Sign up to save your podcasts
Or


Owada Masako Pelajar Berprestasi dengan 3 Gelar Universitas Ternama Dunia
Owada Masako merupakan pelajar yang berprestasi. Ia diketahui lulus dari beberapa perguruan tinggi dunia, meliputi; Universitas Harvard, Universitas Tokyo dan Universitas Oxford. Ia mahir berbahasa Inggris, Prancis, Jerman dan Rusia. Dahulu kala, Masako diketahui ingin menggeluti profesi di bidang diplomatik, mengingat kemampuan bahasanya yang mahir.
Hadirnya Masako dalam keluarga kerjaan, menjadikan dirinya dielu-elukan oleh warga Jepang. Masyarakat luas memandangya bagai “Lady Diana dari Jepang”. Pernikahannya dengan Kaisar Naruhito dianggap sebagai salah satu hari yang paling berbahagia di Jepang.
Seperti layaknya sang mertua, Masako yang awalnya memiliki kepribadian ceria dan mampu berpikir ataupun menyelesaikan berbagai persoalan secara mandiri, secara perlahan-lahan memikul tekanan dan tanggung jawab yang luar biasa. Sikapnya yang bertolak belakang dengan gaya keluarga aristrokrat, membuatnya dianggap sebagai sosok yang tidak paham etiket kerajaan. Larangan demi larangan menghampiri Masako, mulai dari berbicara di depan publik hingga bertemu dengan keluarga tercinta.
Wartawan Australia, Ben Hills, menjulukinya sebagai “Princess Masako : Prisoner of the Chrysanthemum Throne”. Ditambah lagi dengan tidak mampunya Masako melahirkan keturunan laki-laki dalam keluarga raja, menjadikannya lebih tertekan. Mengingat ketentuan kerajaan Jepang yang mengutamakan pewaris takhta laki-laki.

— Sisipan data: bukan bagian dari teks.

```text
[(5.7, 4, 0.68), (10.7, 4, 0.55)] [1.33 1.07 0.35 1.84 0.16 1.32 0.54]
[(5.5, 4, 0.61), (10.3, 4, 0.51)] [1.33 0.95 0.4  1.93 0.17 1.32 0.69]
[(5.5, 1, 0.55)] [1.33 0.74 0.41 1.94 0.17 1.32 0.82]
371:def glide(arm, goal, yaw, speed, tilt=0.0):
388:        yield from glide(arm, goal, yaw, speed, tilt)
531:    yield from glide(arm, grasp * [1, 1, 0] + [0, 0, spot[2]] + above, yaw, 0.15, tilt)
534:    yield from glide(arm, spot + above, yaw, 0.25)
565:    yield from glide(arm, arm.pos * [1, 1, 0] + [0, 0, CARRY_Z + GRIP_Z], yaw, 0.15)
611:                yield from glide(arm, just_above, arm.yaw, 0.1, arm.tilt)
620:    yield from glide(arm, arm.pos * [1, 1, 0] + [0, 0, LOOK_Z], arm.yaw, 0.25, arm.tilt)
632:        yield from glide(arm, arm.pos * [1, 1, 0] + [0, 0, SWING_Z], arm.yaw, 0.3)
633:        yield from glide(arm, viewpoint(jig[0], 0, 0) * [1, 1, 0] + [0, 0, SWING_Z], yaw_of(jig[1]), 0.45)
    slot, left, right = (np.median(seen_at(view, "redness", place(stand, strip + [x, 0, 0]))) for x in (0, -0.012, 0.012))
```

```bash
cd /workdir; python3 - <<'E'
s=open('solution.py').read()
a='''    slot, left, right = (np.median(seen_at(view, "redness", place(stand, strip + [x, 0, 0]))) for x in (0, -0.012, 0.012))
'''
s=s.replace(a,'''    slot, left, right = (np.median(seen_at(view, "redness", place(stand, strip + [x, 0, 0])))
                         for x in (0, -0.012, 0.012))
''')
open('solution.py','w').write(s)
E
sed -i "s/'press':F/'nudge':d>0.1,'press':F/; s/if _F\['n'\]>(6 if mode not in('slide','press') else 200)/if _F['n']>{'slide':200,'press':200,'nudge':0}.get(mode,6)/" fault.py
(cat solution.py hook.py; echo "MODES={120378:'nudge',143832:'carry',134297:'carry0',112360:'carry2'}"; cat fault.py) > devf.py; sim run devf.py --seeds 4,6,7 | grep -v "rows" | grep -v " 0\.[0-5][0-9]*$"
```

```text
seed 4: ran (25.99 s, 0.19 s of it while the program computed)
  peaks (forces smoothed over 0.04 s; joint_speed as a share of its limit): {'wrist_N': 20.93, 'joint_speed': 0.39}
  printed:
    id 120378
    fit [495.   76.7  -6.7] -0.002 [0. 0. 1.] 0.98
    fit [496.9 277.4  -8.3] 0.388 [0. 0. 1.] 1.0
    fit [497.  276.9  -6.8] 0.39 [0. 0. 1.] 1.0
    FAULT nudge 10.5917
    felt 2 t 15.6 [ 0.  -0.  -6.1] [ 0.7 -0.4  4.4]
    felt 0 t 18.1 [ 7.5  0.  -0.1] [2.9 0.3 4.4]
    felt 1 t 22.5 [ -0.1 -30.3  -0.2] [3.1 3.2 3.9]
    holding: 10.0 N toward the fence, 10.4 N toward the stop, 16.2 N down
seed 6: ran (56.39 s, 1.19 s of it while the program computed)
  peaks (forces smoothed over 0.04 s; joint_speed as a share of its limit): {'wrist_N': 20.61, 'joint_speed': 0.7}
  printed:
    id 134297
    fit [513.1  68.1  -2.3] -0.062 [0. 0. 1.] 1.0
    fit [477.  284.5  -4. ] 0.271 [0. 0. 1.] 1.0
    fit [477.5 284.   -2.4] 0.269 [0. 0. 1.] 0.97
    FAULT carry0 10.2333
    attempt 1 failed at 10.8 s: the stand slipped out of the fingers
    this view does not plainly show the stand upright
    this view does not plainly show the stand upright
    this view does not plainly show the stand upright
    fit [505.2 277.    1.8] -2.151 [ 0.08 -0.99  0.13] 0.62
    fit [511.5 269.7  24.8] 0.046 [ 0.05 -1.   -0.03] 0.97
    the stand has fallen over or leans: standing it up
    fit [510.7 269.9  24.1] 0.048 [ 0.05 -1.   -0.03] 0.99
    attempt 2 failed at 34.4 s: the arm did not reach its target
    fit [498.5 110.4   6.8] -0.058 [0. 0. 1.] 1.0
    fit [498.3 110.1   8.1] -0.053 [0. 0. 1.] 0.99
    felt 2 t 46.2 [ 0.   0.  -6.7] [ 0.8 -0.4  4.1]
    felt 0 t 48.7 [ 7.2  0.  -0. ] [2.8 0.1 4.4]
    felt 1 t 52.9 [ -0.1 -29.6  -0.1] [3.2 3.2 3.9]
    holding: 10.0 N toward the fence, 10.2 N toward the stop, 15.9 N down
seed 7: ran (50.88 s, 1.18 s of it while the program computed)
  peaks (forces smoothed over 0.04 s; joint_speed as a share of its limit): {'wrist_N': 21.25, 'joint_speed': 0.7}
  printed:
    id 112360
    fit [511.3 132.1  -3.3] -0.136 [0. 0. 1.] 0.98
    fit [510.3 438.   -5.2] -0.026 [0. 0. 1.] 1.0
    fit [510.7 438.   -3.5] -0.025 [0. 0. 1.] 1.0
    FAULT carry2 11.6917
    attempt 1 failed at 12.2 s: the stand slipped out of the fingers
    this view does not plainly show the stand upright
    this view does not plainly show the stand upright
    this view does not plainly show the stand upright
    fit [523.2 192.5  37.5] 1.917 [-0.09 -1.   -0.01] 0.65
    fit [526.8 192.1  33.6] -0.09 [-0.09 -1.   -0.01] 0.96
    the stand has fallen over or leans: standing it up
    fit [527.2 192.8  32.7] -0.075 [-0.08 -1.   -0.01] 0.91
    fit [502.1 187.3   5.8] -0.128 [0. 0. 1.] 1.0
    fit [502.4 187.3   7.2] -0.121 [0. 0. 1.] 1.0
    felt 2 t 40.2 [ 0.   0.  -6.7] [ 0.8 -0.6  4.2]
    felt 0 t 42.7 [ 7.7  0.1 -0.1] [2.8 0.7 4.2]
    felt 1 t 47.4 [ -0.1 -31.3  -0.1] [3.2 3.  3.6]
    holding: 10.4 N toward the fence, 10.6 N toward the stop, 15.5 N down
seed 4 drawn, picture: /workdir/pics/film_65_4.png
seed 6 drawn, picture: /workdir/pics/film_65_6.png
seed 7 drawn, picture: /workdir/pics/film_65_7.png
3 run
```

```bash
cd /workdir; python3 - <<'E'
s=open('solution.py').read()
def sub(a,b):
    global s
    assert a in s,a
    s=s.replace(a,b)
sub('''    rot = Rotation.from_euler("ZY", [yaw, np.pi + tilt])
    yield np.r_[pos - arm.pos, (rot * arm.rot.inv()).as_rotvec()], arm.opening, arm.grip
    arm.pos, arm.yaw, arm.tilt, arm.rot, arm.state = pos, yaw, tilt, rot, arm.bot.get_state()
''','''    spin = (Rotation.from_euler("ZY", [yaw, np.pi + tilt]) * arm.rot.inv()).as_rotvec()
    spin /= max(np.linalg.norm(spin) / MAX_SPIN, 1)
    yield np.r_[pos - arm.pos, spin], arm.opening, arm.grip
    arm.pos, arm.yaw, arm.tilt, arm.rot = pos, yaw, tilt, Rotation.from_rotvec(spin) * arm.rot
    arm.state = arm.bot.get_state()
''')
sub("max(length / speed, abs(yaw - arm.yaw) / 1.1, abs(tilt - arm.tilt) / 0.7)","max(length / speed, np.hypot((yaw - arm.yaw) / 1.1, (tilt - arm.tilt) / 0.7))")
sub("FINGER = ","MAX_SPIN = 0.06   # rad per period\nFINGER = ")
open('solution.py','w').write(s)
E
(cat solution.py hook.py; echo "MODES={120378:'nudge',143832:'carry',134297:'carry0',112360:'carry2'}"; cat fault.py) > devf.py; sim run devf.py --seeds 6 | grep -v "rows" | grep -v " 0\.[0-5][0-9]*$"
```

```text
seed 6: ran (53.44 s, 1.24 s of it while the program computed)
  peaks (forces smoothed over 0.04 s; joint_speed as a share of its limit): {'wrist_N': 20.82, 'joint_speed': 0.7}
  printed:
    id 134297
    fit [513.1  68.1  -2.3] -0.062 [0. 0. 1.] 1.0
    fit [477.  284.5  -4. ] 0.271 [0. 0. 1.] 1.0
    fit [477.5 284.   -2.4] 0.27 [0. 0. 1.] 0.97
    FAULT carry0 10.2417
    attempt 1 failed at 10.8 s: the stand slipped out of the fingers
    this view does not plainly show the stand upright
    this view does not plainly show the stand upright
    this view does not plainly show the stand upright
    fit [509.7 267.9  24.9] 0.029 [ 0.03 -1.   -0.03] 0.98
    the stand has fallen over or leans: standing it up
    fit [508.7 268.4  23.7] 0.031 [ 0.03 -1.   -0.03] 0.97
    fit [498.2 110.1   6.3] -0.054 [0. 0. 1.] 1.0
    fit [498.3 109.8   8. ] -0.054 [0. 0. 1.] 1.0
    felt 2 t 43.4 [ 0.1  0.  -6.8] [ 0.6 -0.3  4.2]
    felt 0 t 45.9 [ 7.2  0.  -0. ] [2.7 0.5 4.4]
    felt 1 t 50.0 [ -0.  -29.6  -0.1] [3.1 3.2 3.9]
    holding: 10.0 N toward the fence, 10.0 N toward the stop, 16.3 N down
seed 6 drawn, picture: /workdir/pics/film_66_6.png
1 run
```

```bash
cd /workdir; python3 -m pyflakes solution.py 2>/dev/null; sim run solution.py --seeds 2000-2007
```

Owada Masako Simbol Wanita Jepang
Sang mertua Shado Michiko memahami betul situasi yang dialami menantunya tersebut. Ia pun memberikan perhatian hangat kepada Masako. Namun dikarenakan perbedaan karakter antar keduanya dan gagalnya Masako memberikan keturunan laki-laki bagi keluarga kerajaan, menjadikannya mengalami depresi. Pihak istana pernah mengumumkan bahwa Masako mengalami kesulitan dalam beradaptasi, namun dalam bukunya Ben Hills mengemukakan Owada Masako menderita depresi yang mendalam setelah menikah dengan Kaisar Naruhito.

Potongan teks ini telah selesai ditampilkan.